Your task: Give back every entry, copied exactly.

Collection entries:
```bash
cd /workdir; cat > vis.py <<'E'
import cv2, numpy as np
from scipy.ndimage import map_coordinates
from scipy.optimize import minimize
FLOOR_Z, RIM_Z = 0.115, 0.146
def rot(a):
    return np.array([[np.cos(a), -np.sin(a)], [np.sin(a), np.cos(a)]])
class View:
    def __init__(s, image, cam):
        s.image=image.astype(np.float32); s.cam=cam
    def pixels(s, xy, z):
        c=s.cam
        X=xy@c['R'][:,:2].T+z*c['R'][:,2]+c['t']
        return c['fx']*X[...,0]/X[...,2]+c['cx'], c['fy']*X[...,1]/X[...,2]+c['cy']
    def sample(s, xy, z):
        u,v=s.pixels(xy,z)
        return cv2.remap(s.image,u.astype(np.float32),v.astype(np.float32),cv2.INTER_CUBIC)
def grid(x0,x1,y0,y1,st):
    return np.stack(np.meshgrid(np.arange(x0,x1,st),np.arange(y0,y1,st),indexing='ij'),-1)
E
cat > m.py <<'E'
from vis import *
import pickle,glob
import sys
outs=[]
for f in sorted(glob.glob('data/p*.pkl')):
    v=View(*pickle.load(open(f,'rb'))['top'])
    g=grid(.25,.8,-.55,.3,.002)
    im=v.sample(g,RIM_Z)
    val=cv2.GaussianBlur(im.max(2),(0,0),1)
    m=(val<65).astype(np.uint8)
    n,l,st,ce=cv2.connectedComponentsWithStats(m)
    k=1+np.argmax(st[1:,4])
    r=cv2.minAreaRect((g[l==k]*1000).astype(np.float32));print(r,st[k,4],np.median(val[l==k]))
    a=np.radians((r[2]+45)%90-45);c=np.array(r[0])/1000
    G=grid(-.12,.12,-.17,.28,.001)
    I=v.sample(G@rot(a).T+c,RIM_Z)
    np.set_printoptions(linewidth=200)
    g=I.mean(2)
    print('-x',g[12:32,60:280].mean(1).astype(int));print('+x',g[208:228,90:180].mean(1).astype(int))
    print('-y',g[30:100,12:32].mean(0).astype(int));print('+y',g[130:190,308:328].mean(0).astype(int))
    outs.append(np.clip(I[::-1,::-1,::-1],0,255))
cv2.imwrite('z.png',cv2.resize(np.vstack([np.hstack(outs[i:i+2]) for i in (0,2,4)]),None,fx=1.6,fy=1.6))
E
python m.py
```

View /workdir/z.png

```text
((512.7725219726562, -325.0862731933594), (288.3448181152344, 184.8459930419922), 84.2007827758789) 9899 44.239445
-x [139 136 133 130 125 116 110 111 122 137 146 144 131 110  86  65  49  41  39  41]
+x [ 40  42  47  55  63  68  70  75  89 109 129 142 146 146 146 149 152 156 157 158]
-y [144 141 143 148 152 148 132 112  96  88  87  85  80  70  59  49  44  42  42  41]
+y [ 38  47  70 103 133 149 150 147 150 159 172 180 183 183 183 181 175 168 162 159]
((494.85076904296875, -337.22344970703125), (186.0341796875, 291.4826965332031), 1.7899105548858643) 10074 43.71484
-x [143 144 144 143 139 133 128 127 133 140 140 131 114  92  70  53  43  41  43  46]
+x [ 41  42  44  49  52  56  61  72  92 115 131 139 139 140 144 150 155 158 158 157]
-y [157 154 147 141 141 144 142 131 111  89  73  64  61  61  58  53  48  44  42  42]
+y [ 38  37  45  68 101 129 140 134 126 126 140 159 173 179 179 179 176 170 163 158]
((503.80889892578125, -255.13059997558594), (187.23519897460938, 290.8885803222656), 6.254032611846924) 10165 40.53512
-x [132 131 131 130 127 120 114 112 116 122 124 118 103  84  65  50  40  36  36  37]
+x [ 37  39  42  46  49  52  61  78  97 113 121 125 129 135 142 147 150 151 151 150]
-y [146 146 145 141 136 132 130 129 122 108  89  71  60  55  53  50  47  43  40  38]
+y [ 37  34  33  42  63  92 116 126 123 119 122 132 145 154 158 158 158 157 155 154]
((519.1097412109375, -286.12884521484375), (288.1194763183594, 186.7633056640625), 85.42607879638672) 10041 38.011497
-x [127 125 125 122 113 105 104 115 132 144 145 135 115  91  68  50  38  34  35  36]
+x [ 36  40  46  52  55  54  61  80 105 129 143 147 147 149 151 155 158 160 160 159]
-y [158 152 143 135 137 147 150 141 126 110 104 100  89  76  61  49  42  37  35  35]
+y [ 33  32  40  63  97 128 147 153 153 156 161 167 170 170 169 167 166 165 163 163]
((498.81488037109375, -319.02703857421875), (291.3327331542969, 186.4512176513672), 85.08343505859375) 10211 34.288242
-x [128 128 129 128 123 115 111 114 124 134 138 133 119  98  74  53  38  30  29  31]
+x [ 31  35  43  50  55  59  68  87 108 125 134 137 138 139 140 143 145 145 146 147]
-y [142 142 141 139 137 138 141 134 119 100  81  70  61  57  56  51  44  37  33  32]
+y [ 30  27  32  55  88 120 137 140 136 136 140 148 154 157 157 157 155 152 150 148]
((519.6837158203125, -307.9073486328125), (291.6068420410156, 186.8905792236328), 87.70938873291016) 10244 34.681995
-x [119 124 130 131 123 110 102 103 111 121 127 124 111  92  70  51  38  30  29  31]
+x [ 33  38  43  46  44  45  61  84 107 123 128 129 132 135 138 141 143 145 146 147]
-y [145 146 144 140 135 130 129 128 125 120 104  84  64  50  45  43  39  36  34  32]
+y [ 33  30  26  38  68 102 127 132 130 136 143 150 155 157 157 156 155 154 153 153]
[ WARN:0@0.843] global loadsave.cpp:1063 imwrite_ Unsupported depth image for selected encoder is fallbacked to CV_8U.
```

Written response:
```bash
cd /workdir; cat > vis.py <<'E'
import cv2, numpy as np
from scipy.ndimage import map_coordinates
from scipy.optimize import minimize
FLOOR_Z, RIM_Z = 0.115, 0.146
def rot(a):
    return np.array([[np.cos(a), -np.sin(a)], [np.sin(a), np.cos(a)]])
class View:
    def __init__(s, image, cam):
        s.image=image.astype(np.float32); s.cam=cam
    def pixels(s, xy, z):
        c=s.cam
        X=xy@c['R'][:,:2].T+z*c['R'][:,2]+c['t']
        return c['fx']*X[...,0]/X[...,2]+c['cx'], c['fy']*X[...,1]/X[...,2]+c['cy']
    def sample(s, xy, z):
        u,v=s.pixels(xy,z)
        return cv2.remap(s.image,u.astype(np.float32),v.astype(np.float32),cv2.INTER_CUBIC)
def grid(x0,x1,y0,y1,st):
    return np.stack(np.meshgrid(np.arange(x0,x1,st),np.arange(y0,y1,st),indexing='ij'),-1)
E
cat > m.py <<'E'
from vis import *
import pickle,glob
import sys
outs=[]
for f in sorted(glob.glob('data/p*.pkl')):
    v=View(*pickle.load(open(f,'rb'))['top'])
    g=grid(.25,.8,-.55,.3,.002)
    im=v.sample(g,RIM_Z)
    val=cv2.GaussianBlur(im.max(2),(0,0),1)
    m=(val<65).astype(np.uint8)
    n,l,st,ce=cv2.connectedComponentsWithStats(m)
    k=1+np.argmax(st[1:,4])
    r=cv2.minAreaRect((g[l==k]*1000).astype(np.float32));print(r,st[k,4],np.median(val[l==k]))
    a=np.radians((r[2]+45)%90-45);c=np.array(r[0])/1000
    G=grid(-.12,.12,-.17,.28,.001)
    I=v.sample(G@rot(a).T+c,RIM_Z)
    np.set_printoptions(linewidth=200)
    g=I.mean(2)
    print('-x',g[12:32,60:280].mean(1).astype(int));print('+x',g[208:228,90:180].mean(1).astype(int))
    print('-y',g[30:100,12:32].mean(0).astype(int));print('+y',g[130:190,308:328].mean(0).astype(int))
    outs.append(np.clip(I[::-1,::-1,::-1],0,255))
cv2.imwrite('z.png',cv2.resize(np.vstack([np.hstack(outs[i:i+2]) for i in (0,2,4)]),None,fx=1.6,fy=1.6))
E
python m.py
```

View /workdir/z.png

```text
((512.7725219726562, -325.0862731933594), (288.3448181152344, 184.8459930419922), 84.2007827758789) 9899 44.239445
-x [139 136 133 130 125 116 110 111 122 137 146 144 131 110  86  65  49  41  39  41]
+x [ 40  42  47  55  63  68  70  75  89 109 129 142 146 146 146 149 152 156 157 158]
-y [144 141 143 148 152 148 132 112  96  88  87  85  80  70  59  49  44  42  42  41]
+y [ 38  47  70 103 133 149 150 147 150 159 172 180 183 183 183 181 175 168 162 159]
((494.85076904296875, -337.22344970703125), (186.0341796875, 291.4826965332031), 1.7899105548858643) 10074 43.71484
-x [143 144 144 143 139 133 128 127 133 140 140 131 114  92  70  53  43  41  43  46]
+x [ 41  42  44  49  52  56  61  72  92 115 131 139 139 140 144 150 155 158 158 157]
-y [157 154 147 141 141 144 142 131 111  89  73  64  61  61  58  53  48  44  42  42]
+y [ 38  37  45  68 101 129 140 134 126 126 140 159 173 179 179 179 176 170 163 158]
((503.80889892578125, -255.13059997558594), (187.23519897460938, 290.8885803222656), 6.254032611846924) 10165 40.53512
-x [132 131 131 130 127 120 114 112 116 122 124 118 103  84  65  50  40  36  36  37]
+x [ 37  39  42  46  49  52  61  78  97 113 121 125 129 135 142 147 150 151 151 150]
-y [146 146 145 141 136 132 130 129 122 108  89  71  60  55  53  50  47  43  40  38]
+y [ 37  34  33  42  63  92 116 126 123 119 122 132 145 154 158 158 158 157 155 154]
((519.1097412109375, -286.12884521484375), (288.1194763183594, 186.7633056640625), 85.42607879638672) 10041 38.011497
-x [127 125 125 122 113 105 104 115 132 144 145 135 115  91  68  50  38  34  35  36]
+x [ 36  40  46  52  55  54  61  80 105 129 143 147 147 149 151 155 158 160 160 159]
-y [158 152 143 135 137 147 150 141 126 110 104 100  89  76  61  49  42  37  35  35]
+y [ 33  32  40  63  97 128 147 153 153 156 161 167 170 170 169 167 166 165 163 163]
((498.81488037109375, -319.02703857421875), (291.3327331542969, 186.4512176513672), 85.08343505859375) 10211 34.288242
-x [128 128 129 128 123 115 111 114 124 134 138 133 119  98  74  53  38  30  29  31]
+x [ 31  35  43  50  55  59  68  87 108 125 134 137 138 139 140 143 145 145 146 147]
-y [142 142 141 139 137 138 141 134 119 100  81  70  61  57  56  51  44  37  33  32]
+y [ 30  27  32  55  88 120 137 140 136 136 140 148 154 157 157 157 155 152 150 148]
((519.6837158203125, -307.9073486328125), (291.6068420410156, 186.8905792236328), 87.70938873291016) 10244 34.681995
-x [119 124 130 131 123 110 102 103 111 121 127 124 111  92  70  51  38  30  29  31]
+x [ 33  38  43  46  44  45  61  84 107 123 128 129 132 135 138 141 143 145 146 147]
-y [145 146 144 140 135 130 129 128 125 120 104  84  64  50  45  43  39  36  34  32]
+y [ 33  30  26  38  68 102 127 132 130 136 143 150 155 157 157 156 155 154 153 153]
[ WARN:0@0.843] global loadsave.cpp:1063 imwrite_ Unsupported depth image for selected encoder is fallbacked to CV_8U.
```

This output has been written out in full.